Efforts adopted in various oblasts of western Ukraine to recognize the Ukrainian Insurgent Army as well as the Organization of Ukrainian Nationalists as combatants in the Second World War played a certain role in popularizing the UPA topic. Such proposals, introduced at various levels, were also put forward in Rivne oblast, particularly during the run-up to the celebrations of the 50th and 55th anniversaries of the founding of the UPA. 
After the first steps were taken to change the symbolic space of Rivne (the introduction of new street names reflecting the history of the UPA), others followed: the installation of memorial plaques and the construction of a chapel. A memorial plaque dedicated to UPA Commander Taras Bulba-Borovets, the founder of the Polisian Sich, was unveiled and consecrated on 9 March 1998.  In 2001 a chapel was built in Hrabnyk Cemetery in honor of Klym Savur and the heroes of the national liberation struggle, 1918–1950.
These changes became possible thanks to the growing influence of political forces opposed to communism and to the work of their representatives in local self-government bodies. The preparations for marking the 60th anniversary of the UPA took place at a time when communists occupied one-fifth of the seats in the Verkhovna Rada, yet their colleagues were not represented in either the Rivne City or Oblast councils. In the meantime, the dilemmas around the creation of symbolic space in Ukrainian cities were conditioned by the range of initiatives adopted by President Leonid Kuchma, which fluctuated between the formation in 1997 of a government commission to study the activities of the OUN and the UPA and his decrees about marking the anniversaries of Ukraine's liberation from Nazi occupation, holding memorial days for the victims of Babyn Yar in 2001, and designating the Day of Partisan Glory that same year.
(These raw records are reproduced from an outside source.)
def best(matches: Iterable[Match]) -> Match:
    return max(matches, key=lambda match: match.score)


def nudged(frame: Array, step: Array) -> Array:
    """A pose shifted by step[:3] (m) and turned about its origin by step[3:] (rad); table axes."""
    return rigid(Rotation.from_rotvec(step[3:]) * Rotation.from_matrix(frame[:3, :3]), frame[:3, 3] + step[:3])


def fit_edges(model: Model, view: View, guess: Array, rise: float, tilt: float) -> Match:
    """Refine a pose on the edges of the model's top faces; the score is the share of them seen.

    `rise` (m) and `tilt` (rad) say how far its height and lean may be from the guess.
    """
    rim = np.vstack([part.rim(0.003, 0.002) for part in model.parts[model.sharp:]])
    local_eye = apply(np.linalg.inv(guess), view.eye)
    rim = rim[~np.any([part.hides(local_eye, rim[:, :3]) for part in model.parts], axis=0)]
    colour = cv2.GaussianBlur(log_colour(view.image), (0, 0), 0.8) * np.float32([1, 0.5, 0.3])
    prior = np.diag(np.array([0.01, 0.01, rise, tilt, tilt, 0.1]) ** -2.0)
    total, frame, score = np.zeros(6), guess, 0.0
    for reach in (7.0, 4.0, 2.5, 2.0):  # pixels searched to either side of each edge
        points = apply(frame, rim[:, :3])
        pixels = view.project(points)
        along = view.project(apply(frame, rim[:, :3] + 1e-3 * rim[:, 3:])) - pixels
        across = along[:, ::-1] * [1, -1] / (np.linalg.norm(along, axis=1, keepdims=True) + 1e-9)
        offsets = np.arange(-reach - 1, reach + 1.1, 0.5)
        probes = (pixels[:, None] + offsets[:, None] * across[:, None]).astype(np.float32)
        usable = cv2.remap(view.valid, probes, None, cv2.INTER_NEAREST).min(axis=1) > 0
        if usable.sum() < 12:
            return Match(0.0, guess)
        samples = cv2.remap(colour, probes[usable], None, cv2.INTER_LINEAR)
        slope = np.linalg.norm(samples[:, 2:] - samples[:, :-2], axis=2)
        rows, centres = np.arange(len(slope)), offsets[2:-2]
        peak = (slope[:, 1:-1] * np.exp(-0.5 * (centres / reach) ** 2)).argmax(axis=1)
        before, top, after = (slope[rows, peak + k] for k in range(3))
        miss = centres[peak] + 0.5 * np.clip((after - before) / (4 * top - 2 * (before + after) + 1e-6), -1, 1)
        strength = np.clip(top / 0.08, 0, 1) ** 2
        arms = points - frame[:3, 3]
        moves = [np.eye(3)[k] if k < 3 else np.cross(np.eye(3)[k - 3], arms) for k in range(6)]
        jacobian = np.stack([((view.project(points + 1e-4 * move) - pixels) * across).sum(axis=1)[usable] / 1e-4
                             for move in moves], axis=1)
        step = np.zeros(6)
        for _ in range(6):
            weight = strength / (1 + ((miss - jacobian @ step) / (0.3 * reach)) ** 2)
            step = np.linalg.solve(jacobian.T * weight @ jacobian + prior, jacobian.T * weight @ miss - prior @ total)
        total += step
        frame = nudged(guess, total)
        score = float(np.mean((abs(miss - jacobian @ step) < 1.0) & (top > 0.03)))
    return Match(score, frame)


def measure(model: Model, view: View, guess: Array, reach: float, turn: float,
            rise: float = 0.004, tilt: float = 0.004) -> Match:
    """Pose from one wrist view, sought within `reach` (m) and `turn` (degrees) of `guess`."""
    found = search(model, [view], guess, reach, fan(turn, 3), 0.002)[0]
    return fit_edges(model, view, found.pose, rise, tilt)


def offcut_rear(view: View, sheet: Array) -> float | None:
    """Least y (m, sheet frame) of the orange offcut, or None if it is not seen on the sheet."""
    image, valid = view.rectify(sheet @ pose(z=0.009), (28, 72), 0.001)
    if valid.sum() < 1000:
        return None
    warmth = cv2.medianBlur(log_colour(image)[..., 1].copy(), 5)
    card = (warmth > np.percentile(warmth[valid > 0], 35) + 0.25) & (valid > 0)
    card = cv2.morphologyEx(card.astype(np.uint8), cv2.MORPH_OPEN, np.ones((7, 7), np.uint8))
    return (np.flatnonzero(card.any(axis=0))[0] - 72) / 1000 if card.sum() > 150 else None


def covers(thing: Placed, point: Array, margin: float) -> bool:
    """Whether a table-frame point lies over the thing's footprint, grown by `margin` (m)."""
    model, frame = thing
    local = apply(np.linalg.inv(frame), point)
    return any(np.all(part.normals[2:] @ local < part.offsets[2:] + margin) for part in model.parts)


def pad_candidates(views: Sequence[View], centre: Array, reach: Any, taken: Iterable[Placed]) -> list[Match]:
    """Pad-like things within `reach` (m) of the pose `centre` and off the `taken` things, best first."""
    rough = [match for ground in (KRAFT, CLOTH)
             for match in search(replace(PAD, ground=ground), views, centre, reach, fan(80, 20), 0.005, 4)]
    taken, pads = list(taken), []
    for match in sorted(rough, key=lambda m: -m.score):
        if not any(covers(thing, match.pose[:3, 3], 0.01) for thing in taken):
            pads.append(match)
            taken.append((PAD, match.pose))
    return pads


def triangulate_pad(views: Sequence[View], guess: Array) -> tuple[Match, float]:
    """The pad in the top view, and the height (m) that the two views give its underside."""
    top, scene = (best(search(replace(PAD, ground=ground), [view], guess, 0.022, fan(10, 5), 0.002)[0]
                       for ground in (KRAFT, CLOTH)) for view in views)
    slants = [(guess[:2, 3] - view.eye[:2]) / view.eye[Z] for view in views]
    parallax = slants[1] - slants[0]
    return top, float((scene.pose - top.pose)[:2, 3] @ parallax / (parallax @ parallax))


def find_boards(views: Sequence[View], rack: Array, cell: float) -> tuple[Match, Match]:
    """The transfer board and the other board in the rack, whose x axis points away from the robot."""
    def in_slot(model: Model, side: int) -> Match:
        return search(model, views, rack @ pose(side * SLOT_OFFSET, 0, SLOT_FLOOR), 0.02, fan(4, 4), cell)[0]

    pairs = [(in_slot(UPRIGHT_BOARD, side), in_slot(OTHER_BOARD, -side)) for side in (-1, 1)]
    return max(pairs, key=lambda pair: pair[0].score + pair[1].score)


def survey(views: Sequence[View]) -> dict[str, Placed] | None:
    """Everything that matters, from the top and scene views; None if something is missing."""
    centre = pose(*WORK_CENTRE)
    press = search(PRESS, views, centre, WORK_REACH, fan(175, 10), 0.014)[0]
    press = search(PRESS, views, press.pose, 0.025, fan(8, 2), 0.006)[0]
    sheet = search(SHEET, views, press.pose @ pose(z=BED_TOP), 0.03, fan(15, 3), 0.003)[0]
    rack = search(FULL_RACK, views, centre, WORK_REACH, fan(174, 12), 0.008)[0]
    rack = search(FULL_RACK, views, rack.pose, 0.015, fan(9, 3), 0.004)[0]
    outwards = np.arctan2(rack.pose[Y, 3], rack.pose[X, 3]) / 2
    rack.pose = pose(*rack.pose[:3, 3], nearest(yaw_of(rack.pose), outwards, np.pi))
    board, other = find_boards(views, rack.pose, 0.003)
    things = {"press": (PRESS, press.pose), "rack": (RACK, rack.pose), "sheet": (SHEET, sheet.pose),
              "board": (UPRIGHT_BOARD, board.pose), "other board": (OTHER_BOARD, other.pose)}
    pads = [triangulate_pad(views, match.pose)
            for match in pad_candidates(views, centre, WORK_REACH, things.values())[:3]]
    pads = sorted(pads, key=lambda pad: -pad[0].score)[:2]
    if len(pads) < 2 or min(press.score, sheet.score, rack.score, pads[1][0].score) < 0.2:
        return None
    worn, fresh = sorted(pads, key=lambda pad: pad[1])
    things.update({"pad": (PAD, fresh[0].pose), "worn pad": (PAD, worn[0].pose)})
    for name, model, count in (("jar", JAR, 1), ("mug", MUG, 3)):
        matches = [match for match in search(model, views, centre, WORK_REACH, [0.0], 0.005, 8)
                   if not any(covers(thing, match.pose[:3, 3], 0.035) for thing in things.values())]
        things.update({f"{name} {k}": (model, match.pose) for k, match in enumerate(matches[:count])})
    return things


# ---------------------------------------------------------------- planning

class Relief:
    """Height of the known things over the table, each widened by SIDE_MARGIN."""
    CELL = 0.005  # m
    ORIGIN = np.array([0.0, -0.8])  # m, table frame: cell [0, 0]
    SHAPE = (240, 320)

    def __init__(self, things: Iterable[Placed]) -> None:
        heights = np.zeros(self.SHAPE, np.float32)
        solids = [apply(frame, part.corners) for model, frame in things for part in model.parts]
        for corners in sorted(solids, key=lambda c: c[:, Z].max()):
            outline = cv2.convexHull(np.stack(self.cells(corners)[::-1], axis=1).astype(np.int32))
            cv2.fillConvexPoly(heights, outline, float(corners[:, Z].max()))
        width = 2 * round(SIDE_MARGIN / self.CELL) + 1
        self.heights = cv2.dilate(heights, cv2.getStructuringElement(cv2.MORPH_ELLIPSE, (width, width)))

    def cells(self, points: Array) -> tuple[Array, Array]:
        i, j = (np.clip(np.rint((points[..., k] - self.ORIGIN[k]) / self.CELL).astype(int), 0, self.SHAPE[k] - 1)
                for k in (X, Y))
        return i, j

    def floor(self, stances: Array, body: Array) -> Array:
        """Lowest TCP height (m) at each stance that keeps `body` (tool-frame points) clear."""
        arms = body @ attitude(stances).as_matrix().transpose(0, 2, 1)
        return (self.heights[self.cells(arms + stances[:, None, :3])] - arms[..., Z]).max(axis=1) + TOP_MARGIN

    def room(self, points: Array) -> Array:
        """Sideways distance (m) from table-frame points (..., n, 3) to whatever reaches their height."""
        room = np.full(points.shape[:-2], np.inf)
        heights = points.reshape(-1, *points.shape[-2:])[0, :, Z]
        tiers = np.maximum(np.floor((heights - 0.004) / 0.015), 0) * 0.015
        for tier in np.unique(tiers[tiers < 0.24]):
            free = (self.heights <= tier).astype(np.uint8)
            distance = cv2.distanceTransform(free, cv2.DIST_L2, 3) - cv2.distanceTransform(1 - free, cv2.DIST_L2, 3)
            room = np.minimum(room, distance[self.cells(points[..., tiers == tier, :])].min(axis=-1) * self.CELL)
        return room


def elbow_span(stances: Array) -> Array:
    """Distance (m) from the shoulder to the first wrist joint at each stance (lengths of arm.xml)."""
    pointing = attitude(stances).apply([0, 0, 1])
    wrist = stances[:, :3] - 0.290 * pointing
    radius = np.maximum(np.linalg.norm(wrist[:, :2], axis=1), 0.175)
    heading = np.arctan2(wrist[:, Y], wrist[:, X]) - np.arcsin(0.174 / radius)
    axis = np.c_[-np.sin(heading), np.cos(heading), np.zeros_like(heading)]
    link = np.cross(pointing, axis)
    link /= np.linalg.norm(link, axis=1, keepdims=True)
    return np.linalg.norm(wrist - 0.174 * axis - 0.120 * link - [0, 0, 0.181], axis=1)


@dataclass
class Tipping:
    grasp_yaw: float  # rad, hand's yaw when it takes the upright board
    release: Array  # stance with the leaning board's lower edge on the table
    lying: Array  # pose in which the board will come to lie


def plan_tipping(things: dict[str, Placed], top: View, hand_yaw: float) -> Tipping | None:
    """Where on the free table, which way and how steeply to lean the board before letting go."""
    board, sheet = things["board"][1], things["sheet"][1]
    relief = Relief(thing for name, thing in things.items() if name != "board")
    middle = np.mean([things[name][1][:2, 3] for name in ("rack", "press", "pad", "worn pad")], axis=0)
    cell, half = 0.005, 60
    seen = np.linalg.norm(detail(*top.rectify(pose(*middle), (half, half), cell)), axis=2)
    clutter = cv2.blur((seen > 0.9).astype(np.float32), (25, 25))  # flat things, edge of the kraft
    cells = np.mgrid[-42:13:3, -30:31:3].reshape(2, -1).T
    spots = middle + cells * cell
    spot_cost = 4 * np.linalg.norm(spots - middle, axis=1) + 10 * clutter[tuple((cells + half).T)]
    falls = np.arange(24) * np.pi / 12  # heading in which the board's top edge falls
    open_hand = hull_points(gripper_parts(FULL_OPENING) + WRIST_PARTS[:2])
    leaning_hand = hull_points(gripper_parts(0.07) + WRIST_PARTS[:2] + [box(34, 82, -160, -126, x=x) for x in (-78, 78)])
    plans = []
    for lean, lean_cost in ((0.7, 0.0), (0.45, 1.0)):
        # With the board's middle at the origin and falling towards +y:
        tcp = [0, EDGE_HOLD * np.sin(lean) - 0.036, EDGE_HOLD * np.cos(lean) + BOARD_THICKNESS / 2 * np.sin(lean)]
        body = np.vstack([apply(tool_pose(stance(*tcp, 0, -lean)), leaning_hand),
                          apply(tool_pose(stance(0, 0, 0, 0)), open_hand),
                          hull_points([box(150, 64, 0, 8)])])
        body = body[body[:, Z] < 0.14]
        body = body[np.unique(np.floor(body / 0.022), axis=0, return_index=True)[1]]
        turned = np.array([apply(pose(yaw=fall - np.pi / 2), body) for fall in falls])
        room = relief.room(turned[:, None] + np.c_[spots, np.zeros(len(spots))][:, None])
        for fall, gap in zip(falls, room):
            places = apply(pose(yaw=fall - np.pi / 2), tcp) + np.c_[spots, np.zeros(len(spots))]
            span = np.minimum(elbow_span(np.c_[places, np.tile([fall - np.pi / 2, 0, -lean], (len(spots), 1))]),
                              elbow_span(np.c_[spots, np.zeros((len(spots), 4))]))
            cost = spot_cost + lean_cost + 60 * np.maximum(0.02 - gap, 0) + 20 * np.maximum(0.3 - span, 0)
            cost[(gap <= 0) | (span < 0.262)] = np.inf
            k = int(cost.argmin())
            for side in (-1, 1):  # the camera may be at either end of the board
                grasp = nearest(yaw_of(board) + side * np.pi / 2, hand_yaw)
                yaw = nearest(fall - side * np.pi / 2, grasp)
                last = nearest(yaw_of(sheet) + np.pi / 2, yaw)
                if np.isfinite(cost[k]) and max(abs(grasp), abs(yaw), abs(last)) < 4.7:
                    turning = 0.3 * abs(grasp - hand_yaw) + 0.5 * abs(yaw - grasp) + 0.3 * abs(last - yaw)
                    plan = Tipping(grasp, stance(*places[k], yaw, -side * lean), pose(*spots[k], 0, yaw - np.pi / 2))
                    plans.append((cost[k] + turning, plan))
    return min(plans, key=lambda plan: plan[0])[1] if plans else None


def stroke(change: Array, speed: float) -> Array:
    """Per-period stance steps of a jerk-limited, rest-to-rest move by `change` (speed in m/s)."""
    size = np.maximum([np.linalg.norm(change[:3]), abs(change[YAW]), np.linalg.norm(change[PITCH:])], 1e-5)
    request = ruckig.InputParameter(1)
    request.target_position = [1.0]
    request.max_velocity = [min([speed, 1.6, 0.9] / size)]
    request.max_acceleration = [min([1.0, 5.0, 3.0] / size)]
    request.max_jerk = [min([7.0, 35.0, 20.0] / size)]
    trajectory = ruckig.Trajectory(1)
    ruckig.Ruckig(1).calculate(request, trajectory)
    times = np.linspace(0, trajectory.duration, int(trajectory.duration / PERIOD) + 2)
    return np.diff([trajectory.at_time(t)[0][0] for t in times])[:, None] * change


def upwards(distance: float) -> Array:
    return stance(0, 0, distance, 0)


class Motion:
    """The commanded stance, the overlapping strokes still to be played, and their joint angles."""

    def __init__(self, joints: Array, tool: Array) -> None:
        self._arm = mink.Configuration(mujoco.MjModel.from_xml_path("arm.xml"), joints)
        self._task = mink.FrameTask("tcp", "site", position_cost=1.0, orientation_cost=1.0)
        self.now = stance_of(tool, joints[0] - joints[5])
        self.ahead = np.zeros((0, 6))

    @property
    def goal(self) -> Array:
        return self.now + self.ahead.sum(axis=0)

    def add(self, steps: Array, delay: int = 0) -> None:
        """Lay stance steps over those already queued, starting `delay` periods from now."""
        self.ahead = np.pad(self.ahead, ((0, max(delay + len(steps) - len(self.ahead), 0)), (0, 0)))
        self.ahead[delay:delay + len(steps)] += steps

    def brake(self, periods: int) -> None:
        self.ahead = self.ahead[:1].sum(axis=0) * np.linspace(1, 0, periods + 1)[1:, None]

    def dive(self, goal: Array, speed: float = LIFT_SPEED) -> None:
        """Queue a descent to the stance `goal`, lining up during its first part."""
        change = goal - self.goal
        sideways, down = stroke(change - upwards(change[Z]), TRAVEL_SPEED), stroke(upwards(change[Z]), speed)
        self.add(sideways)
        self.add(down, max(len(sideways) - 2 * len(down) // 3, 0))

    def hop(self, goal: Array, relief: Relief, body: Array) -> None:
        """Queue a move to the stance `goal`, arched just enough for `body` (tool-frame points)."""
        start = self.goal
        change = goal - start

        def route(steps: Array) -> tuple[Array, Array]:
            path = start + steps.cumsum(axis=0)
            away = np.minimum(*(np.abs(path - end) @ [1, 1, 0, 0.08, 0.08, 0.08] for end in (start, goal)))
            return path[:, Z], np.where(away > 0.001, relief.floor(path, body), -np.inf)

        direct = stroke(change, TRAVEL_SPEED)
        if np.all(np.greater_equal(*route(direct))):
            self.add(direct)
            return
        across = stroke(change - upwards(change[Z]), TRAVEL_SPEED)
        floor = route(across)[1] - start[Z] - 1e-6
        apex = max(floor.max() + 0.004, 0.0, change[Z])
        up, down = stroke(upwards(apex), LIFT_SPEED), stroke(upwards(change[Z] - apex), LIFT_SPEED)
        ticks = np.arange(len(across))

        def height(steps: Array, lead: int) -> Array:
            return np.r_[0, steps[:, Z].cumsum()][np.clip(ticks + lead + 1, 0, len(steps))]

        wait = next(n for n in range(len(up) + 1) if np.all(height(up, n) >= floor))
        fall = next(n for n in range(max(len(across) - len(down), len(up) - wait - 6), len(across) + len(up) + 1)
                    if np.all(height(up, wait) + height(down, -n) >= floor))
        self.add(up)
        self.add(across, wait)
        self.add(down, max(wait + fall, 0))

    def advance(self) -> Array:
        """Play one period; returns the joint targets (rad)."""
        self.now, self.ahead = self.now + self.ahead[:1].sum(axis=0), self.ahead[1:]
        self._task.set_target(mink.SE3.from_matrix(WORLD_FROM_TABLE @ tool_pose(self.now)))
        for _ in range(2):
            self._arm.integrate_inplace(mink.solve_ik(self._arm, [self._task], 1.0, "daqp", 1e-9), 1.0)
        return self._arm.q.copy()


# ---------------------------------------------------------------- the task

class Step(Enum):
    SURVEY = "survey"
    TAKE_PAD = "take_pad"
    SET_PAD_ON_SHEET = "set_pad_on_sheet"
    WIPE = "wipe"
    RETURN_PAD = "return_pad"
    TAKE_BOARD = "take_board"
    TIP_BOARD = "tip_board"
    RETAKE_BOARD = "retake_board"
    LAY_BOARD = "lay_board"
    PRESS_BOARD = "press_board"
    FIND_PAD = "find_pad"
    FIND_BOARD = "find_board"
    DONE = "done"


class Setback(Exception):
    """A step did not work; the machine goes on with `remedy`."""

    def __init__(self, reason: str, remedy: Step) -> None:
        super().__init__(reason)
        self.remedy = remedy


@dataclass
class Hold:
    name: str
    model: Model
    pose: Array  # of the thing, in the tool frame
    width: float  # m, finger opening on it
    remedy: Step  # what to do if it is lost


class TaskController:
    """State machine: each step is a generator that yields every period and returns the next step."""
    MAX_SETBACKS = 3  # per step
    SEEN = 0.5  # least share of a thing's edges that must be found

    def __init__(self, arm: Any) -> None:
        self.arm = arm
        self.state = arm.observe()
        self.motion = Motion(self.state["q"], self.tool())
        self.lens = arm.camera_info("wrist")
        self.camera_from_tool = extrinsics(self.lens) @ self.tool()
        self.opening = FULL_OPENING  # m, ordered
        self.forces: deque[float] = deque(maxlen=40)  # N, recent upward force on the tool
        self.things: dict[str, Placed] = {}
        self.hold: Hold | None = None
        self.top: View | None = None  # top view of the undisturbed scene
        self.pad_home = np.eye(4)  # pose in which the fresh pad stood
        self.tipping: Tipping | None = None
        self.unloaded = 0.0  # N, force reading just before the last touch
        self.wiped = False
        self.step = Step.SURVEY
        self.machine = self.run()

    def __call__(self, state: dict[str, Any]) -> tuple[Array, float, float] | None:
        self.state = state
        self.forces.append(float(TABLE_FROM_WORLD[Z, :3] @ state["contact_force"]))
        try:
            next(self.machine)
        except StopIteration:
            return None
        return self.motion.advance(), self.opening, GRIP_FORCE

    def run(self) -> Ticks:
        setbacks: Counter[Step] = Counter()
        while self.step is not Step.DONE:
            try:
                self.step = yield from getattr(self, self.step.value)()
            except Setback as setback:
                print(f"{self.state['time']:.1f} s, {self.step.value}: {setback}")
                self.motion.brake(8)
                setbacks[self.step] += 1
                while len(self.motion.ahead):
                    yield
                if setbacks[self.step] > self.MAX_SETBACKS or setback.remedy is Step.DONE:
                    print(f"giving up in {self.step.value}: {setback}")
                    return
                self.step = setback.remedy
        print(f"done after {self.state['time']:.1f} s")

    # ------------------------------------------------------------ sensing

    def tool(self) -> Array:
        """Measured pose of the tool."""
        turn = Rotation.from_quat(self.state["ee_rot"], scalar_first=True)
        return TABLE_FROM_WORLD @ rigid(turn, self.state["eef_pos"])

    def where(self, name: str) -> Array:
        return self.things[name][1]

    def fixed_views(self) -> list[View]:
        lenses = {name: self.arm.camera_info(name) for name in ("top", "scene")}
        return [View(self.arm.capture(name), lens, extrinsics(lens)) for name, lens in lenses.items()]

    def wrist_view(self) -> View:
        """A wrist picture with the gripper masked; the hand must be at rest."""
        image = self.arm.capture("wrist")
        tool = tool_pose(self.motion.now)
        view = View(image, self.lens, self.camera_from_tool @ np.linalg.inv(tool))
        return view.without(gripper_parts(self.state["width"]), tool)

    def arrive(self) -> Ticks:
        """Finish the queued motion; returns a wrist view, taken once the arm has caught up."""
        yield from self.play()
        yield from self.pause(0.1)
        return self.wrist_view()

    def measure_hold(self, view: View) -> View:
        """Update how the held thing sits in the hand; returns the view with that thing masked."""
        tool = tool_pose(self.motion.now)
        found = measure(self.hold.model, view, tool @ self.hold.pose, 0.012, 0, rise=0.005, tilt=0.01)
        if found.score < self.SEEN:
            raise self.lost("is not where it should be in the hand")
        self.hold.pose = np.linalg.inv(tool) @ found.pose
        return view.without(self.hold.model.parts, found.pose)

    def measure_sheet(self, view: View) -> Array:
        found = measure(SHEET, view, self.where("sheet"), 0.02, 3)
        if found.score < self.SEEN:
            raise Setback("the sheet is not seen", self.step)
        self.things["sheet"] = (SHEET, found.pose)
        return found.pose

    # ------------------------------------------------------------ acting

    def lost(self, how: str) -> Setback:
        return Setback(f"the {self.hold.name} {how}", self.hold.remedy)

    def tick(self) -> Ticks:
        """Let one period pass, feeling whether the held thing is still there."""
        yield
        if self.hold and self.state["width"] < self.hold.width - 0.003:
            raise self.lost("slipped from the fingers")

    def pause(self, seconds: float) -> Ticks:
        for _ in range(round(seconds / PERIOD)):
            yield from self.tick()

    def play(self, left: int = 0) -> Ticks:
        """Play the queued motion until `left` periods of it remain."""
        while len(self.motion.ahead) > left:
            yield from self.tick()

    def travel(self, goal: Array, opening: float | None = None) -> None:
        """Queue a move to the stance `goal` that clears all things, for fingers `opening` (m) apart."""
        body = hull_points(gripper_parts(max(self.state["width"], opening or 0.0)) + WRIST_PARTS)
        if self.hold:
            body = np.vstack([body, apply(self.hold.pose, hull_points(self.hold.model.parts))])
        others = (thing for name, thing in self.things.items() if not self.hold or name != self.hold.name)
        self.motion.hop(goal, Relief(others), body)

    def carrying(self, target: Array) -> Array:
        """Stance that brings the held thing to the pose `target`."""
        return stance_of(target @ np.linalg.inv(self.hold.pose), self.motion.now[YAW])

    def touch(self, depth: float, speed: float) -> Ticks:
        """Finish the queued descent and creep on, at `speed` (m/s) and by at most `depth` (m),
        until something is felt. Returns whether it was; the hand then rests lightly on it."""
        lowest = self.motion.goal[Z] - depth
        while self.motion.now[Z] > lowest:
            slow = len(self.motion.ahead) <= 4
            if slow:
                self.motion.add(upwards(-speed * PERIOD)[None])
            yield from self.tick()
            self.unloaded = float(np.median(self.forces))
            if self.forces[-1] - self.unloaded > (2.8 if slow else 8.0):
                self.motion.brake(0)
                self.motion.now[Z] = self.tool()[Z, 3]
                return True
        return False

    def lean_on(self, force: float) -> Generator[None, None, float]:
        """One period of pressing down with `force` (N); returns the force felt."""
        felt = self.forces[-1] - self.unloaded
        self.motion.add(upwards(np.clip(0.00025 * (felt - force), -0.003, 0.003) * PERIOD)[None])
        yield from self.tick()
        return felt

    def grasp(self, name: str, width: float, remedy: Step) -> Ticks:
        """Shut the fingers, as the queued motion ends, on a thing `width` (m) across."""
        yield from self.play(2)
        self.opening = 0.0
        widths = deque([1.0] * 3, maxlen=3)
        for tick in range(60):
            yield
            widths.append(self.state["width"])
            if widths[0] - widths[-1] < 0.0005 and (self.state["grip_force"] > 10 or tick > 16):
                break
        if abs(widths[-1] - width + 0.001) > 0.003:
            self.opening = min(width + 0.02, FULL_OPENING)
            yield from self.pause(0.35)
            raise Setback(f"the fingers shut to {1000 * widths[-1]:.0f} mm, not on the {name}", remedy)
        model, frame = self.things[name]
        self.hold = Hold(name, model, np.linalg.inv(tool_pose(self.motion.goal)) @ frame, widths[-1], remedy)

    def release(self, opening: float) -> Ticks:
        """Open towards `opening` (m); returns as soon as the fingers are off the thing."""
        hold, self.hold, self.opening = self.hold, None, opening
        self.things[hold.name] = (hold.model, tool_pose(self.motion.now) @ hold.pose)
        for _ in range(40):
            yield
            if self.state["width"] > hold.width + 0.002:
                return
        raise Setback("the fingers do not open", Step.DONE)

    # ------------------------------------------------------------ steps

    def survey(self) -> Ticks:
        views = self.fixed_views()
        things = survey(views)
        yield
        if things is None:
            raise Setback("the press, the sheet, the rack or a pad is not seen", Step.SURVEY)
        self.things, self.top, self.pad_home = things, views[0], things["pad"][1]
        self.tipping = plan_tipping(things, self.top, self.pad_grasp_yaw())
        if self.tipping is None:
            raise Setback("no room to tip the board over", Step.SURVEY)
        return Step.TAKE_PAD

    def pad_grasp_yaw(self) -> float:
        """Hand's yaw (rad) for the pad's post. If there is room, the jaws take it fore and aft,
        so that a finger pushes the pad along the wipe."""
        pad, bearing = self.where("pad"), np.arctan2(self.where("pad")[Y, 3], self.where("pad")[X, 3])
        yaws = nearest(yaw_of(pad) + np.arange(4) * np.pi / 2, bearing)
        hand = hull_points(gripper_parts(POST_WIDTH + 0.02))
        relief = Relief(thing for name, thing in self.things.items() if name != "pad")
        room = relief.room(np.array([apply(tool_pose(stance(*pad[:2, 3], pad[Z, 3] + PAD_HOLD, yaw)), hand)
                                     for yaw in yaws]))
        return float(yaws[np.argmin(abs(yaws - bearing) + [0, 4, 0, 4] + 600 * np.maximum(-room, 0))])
These presidential initiatives appeared at a time when the glorification of the UPA was already taking place in Galicia, and the "war of monuments" had begun. 
Markers of representation of the Second World War in the periodical press
Given the broad spectrum of values articulated in the decrees of the President of Ukraine and the preparations by at least some part of the national democratic forces to mark the 60th anniversary of the founding of the UPA, as well as the role of the media in the formation of public opinion or, at the very least, their popularization of one historical subject or another, it is worth analyzing the articles devoted to "history topics," which were published in Vilne slovo, the official newspaper of the Rivne Oblast State Administration in 2001 and 2002 (95 and 99 issues, respectively).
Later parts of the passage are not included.